PAUL TSABO: Bureaucromancer. Magical drug-dealer. Desperate father. He’s gone toe-to-toe with the government’s conscription squads of brain-burned Unimancers, and he’ll lie to anyone to keep Aliyah out of their hands – whether Aliyah likes it or not.

THE KING OF NEW YORK: The mysterious power player hell-bent on capturing the two of them. A man packing a private army of illegal ‘mancers.

Paul’s family is the key to keep the King’s crumbling empire afloat. But offering them paradise is the catalyst that inflames Aliyah’s deadly rebellious streak…

Review: I was intrigued by the very concept of magic when I first read Flex. The idea that someone’s obsession can be so powerful, so focused, that it can warp the universe, essentially telling reality that no, I believe so strongly that this is how things should happen that indeed it does. That the consequences of rearranging the laws of reality like that is that reality can break down and extradimensional beings can break through and cause untold havoc. I can’t say it appealed to me in the sense of wanting to be a ‘mancer like that, but I can say that, as someone who has struggled with keeping their passions and interests in check so that others don’t get bored/intimidated/weirded out because I’m not being socially appropriate, I can at least say that I can relate a little to what it might be like for someone to have something they cling to that powerfully. And from there I was drawn in.

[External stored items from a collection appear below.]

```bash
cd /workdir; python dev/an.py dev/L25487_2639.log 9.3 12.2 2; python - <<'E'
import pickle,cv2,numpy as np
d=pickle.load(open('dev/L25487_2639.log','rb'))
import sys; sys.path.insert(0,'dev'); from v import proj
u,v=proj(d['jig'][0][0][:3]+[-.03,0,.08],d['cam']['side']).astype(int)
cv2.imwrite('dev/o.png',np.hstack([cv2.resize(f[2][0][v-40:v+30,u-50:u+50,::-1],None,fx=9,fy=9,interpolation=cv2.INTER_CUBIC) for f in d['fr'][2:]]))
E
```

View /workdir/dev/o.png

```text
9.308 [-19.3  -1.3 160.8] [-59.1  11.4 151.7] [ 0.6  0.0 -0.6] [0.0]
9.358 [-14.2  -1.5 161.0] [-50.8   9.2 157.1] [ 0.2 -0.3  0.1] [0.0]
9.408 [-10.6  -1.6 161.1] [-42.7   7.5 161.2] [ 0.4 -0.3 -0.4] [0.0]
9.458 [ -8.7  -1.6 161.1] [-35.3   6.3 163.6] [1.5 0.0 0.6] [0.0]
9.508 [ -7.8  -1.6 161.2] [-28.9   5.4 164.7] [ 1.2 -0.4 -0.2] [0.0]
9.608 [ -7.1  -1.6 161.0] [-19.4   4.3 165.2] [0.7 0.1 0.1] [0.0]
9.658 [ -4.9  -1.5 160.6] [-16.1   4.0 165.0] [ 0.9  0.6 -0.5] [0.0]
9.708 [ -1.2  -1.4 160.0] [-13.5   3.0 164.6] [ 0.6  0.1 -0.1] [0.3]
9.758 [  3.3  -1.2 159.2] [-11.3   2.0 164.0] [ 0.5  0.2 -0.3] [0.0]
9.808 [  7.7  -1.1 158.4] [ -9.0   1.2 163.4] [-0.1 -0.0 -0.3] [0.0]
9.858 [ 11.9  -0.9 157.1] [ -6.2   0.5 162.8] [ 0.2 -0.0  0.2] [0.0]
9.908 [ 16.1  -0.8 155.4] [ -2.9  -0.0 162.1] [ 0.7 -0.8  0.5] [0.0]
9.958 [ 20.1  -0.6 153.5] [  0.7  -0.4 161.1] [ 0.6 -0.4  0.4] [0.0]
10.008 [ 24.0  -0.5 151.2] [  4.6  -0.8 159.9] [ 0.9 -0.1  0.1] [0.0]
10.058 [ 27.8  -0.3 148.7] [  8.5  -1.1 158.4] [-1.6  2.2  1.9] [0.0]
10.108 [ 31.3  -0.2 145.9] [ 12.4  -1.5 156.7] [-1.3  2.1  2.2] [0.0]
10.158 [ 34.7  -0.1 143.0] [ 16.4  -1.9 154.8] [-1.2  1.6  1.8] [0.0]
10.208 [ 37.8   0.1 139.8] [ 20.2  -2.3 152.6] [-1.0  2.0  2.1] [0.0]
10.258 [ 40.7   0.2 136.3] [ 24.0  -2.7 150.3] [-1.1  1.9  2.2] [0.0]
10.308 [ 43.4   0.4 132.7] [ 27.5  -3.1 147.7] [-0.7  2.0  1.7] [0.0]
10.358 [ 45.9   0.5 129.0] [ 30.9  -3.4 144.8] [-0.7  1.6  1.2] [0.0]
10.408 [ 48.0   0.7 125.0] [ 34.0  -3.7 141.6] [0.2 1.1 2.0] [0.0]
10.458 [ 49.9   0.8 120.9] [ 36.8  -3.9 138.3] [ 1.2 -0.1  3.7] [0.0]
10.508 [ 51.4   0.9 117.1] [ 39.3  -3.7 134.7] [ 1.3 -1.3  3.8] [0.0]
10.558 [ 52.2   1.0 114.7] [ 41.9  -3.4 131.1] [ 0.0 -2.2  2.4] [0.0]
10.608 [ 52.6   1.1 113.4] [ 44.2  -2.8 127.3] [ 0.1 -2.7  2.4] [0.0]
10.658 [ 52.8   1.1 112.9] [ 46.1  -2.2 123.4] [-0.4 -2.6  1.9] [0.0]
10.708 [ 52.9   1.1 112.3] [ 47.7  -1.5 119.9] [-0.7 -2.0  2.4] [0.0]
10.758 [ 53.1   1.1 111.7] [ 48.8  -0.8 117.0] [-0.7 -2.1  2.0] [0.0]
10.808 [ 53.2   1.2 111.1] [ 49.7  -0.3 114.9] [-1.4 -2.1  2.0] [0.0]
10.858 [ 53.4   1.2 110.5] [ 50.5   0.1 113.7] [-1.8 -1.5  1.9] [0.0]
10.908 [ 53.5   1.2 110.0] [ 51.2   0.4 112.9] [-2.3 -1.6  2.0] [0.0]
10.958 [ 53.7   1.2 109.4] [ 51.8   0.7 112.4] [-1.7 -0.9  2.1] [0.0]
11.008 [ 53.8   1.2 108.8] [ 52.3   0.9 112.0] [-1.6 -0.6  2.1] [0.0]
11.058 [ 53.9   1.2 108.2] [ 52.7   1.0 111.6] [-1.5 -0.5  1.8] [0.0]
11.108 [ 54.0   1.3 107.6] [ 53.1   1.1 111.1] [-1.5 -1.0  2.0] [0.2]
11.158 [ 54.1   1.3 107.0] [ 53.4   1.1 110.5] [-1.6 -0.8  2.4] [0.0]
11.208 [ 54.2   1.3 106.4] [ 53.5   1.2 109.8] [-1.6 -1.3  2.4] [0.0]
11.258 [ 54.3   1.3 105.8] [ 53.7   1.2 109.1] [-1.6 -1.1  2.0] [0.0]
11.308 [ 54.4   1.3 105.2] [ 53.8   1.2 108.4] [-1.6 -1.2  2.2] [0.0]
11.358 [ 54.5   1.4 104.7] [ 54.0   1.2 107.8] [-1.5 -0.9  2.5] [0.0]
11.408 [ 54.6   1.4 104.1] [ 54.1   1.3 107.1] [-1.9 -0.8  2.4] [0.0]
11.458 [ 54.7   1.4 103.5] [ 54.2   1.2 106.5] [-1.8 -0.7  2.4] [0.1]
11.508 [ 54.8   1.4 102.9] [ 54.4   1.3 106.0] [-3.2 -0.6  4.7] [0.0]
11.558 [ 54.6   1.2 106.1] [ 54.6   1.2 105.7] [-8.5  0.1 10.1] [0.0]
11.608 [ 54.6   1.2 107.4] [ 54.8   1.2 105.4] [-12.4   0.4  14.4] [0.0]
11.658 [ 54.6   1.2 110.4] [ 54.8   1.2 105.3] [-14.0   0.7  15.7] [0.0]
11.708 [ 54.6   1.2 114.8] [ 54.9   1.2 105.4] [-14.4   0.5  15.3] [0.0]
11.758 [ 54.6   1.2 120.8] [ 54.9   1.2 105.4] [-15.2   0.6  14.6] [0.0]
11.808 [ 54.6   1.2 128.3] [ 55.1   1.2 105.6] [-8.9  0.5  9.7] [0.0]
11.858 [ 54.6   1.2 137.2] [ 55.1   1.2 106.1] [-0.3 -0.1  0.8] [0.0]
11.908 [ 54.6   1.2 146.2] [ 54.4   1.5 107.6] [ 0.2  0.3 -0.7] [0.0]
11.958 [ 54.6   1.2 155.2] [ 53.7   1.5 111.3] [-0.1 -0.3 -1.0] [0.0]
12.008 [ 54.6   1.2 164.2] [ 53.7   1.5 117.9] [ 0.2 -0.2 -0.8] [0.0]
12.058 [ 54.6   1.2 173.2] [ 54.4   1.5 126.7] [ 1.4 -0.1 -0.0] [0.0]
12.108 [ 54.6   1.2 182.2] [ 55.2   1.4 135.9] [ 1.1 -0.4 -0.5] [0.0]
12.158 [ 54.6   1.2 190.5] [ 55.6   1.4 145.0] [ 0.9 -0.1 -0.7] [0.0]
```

Last time, we saw Aliyah become the youngest ‘mancer in history. We saw Paul struggle desperately to shield his family from the danger of his ‘mancy, fail to hold his marriage together, defeat and survive any number of deadly issues. This time, in The Flux, we see Aliyah a little bit older, still conflicted about her ‘mancy, trying to make sense of the world that has created her and where she fits in it. Paul, for his part, uncovers a sort of safe haven for ‘mancers, but that safe haven comes at a price, and it’s one that Valentine, at least, doesn’t really want to pay even as Paul argues that it’s best for Aliyah’s sake. The King of New York has his own agenda, one that often intersects with Paul’s desires, and it’s plot twist after plot twist as the story unfolds and everybody suffers along the way.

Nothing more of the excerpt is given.